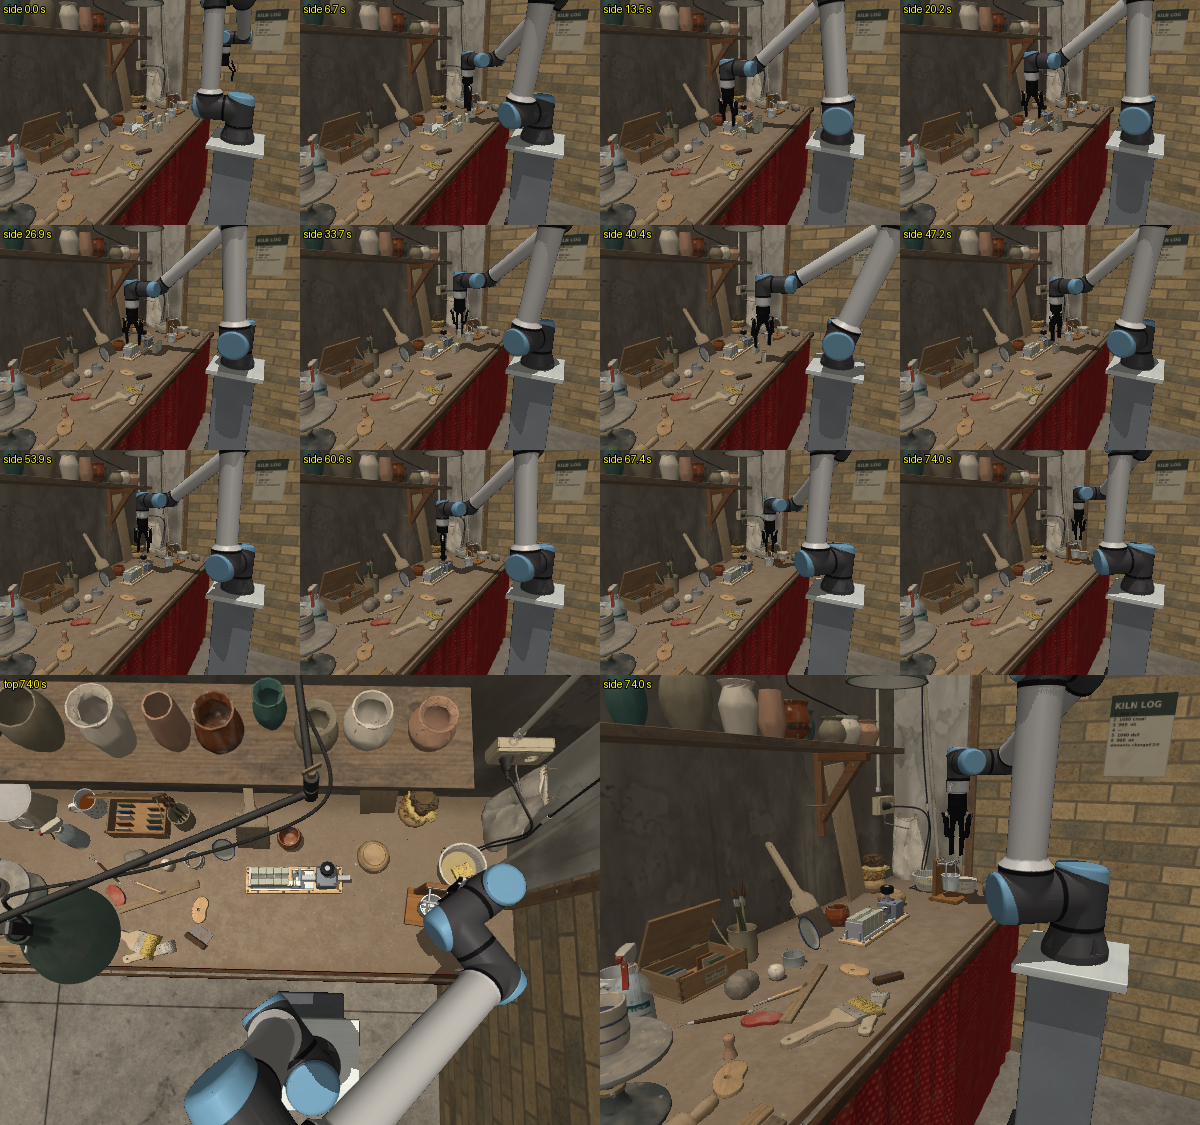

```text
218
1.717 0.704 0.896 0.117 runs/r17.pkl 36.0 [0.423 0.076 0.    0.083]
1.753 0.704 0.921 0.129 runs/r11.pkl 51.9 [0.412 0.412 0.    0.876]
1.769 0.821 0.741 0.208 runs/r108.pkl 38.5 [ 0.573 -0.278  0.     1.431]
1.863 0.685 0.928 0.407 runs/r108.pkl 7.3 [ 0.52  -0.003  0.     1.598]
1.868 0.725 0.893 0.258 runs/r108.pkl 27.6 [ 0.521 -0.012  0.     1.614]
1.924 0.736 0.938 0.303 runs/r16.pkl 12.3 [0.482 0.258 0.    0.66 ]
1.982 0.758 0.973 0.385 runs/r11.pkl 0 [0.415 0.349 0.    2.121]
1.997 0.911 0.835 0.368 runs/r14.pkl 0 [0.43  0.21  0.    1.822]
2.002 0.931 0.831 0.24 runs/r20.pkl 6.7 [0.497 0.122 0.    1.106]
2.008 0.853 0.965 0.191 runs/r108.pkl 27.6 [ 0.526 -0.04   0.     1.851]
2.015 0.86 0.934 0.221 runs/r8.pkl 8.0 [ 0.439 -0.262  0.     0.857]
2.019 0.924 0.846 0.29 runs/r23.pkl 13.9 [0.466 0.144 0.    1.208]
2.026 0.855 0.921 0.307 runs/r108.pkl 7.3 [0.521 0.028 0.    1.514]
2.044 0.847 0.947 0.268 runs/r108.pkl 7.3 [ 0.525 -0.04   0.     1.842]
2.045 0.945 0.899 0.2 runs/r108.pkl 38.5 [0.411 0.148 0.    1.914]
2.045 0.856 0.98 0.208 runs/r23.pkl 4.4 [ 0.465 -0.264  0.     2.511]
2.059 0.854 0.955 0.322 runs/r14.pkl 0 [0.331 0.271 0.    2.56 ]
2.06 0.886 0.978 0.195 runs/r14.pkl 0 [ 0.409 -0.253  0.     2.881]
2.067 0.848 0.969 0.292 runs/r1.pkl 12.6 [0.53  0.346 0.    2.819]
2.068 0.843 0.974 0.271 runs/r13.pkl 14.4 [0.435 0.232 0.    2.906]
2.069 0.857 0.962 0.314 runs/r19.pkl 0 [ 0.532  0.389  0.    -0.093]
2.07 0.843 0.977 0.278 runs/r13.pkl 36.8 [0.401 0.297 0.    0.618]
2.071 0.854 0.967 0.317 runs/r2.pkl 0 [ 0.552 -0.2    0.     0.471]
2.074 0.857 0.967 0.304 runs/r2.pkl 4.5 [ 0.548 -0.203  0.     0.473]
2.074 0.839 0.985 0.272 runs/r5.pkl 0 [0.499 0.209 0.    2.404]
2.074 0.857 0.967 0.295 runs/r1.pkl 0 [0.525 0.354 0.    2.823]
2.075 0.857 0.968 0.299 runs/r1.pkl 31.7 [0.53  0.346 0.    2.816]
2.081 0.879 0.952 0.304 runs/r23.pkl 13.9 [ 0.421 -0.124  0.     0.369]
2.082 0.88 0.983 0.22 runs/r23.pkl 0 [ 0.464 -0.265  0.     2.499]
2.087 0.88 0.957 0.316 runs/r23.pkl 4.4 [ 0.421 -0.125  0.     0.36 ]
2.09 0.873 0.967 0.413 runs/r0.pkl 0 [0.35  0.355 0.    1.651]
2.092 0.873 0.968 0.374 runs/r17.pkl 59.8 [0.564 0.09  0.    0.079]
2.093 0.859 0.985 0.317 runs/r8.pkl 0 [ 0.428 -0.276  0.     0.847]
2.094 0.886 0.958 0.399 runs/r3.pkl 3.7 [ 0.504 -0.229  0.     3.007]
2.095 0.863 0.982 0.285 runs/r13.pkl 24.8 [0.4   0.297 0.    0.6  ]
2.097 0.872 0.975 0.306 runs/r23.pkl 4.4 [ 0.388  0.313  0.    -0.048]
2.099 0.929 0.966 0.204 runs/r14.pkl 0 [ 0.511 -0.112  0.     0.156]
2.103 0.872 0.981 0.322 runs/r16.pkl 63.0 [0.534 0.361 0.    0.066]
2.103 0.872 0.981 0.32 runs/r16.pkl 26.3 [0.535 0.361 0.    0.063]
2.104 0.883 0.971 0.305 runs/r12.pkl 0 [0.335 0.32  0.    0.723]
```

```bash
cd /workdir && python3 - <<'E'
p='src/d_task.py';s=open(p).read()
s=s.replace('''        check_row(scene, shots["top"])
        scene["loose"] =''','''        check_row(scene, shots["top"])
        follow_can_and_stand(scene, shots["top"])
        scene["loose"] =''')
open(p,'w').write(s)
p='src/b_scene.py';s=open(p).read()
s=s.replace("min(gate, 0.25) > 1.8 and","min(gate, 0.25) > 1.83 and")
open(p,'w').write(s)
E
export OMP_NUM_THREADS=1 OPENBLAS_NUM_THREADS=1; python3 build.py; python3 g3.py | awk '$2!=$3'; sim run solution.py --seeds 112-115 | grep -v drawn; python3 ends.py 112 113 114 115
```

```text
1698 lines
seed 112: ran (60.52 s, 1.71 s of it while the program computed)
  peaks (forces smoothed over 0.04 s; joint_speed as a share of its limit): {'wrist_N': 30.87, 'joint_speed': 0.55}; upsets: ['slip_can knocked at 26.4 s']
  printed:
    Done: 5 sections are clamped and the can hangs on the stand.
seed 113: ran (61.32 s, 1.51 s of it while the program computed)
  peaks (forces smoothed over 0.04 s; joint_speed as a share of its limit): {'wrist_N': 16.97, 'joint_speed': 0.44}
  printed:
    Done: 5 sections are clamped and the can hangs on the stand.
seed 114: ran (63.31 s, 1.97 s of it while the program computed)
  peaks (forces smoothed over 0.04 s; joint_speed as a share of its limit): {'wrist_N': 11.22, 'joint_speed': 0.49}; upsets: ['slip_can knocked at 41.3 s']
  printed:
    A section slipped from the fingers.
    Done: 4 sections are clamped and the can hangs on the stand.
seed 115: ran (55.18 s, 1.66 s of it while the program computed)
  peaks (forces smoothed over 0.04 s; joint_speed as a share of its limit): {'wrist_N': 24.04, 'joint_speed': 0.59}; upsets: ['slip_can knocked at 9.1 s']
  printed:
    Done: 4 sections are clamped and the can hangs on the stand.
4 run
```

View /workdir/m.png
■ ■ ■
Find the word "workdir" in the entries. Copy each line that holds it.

cd /workdir && python3 - <<'E'
View /workdir/m.png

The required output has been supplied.